Conformational Dynamics of Surfactant in a Mesolamellar Composite Studied by Local Field NMR Spectroscopy

Ordered mesostructured materials possess unique surface, structural, and bulk properties that lead to important practical applications. Mesostructured organic inorganic composites are also of broad interest for fundamental studies of confinement effects and surface interaction on structural and dynamic properties of organic molecules. In the present study, solid state dipolar C-13-H-1 NMR spectroscopy is applied to quantitatively characterize the conformational dynamics of a surfactant in a mesolamellar composite. By applying dipolar recoupling and separated local field spectroscopy techniques, the motion of surfactant molecules was studied in a wide range of mobilities from an essentially immobilized rigid state to a highly flexible and anistropically tumbling state.
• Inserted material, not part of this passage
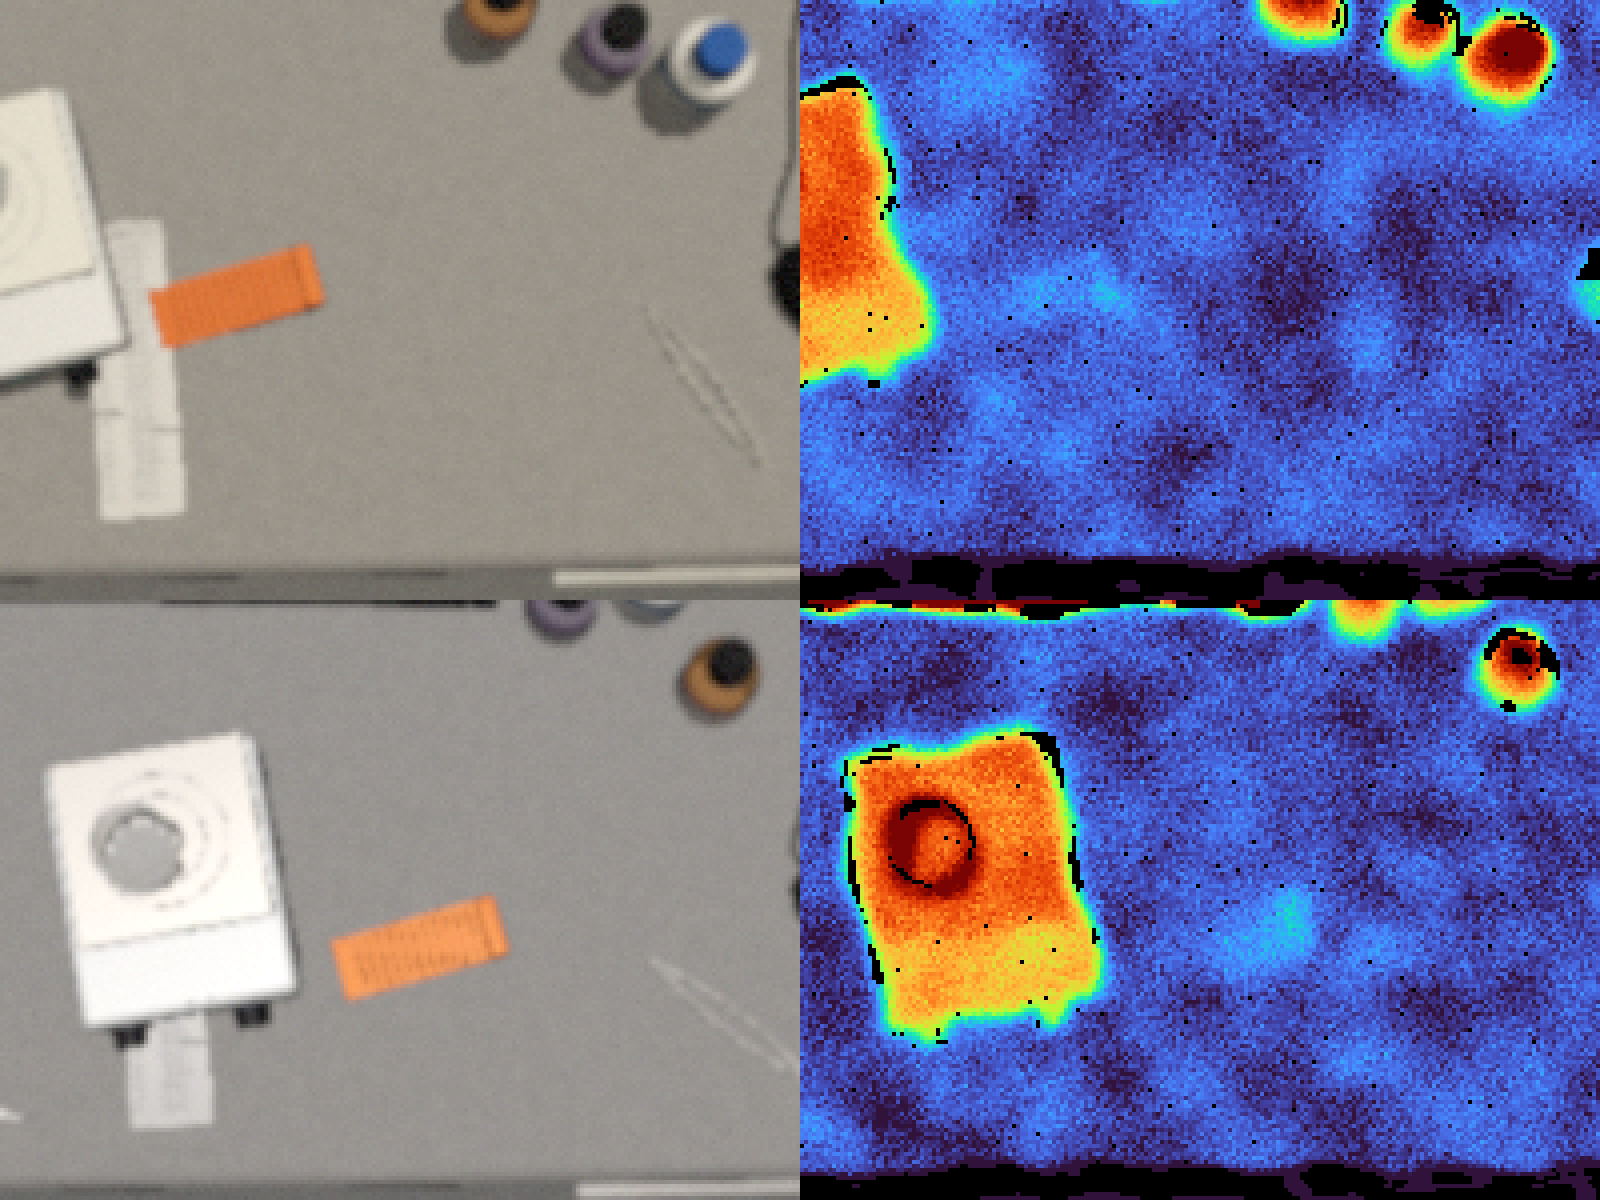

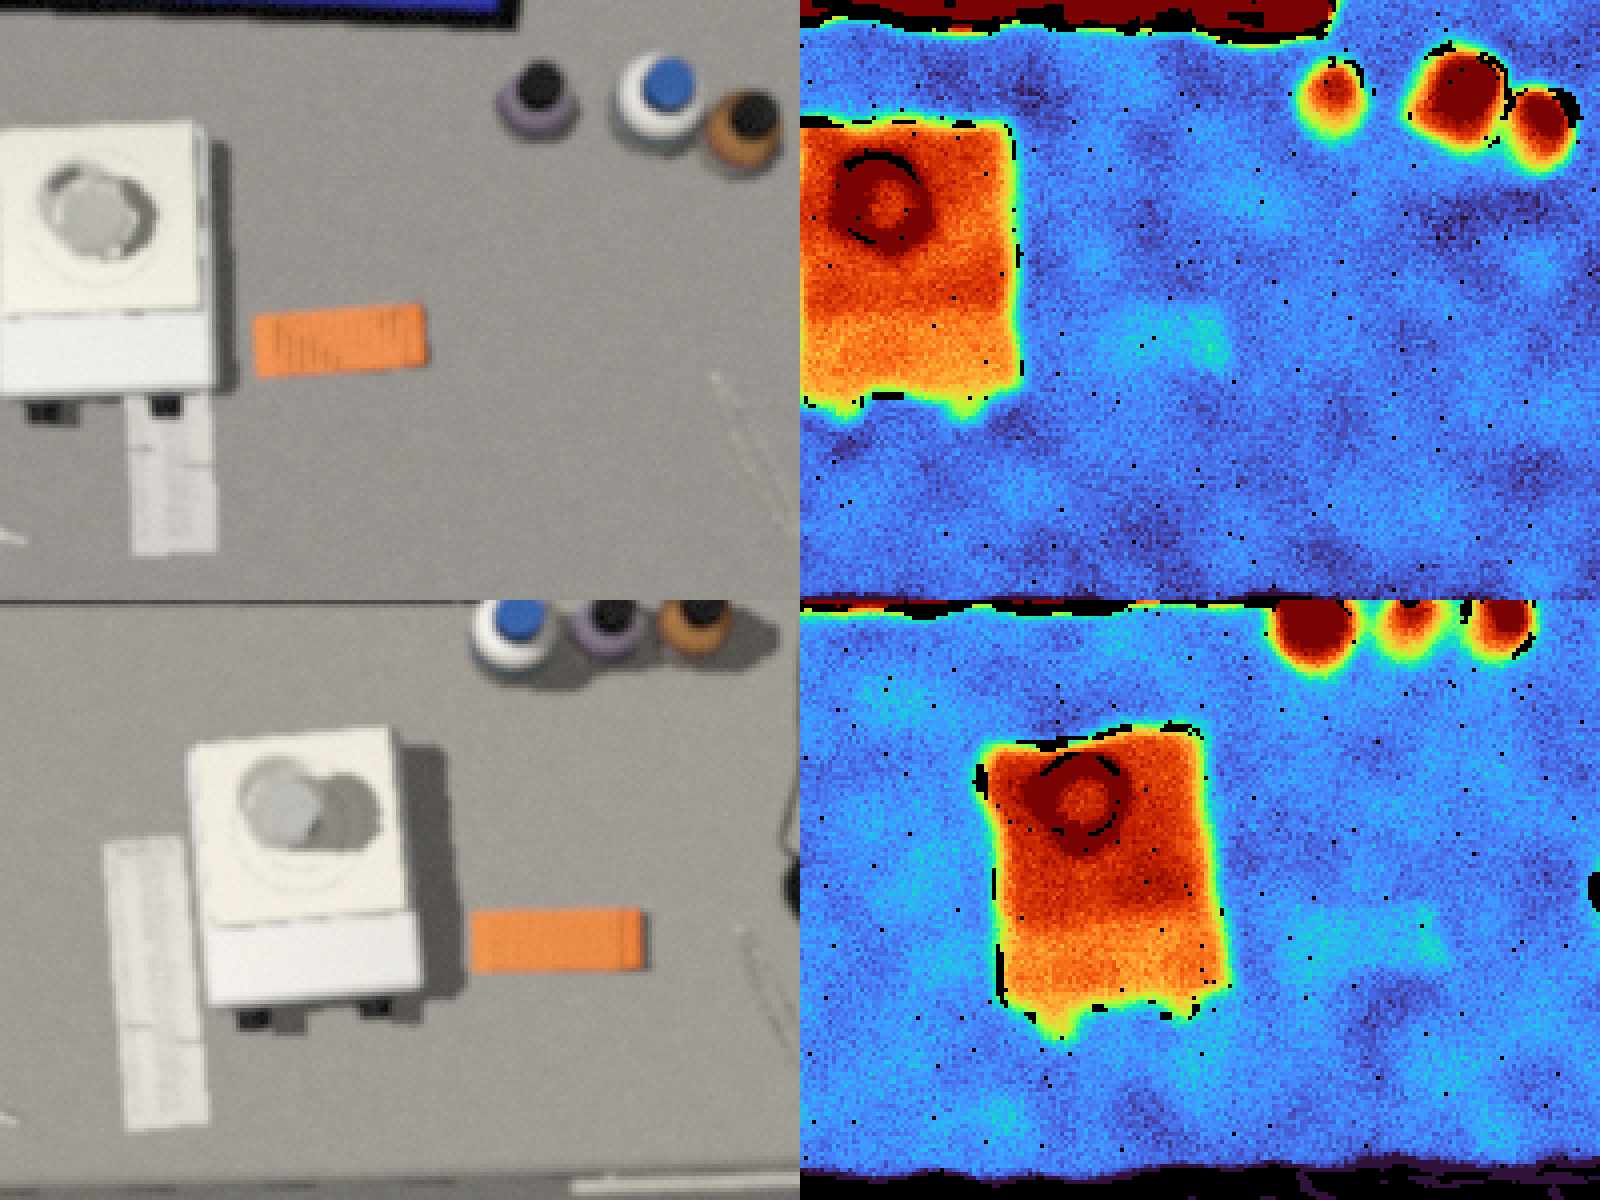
From the analysis of the measured heteronudear dipolar couplings, the orientational order parameters of C-H bonds along the surfactant chain were determined. The study shows that in surfactant bilayers in AIPO layered structure at room temperature the highly ordered chains in all-trans conformation undergo fast rotation about the molecular axis. In a higher temperature phase, the order parameter is gradually decreasing toward the chain end due to conformational transitions; however, the dynamics of the segment in the vicinity of the headgroup is only slightly affected. The conformational dynamics in the surfactant bilayers confined between solid inorganic sheets is also compared to that in fluid bilayers in an aqueous lamellar phase.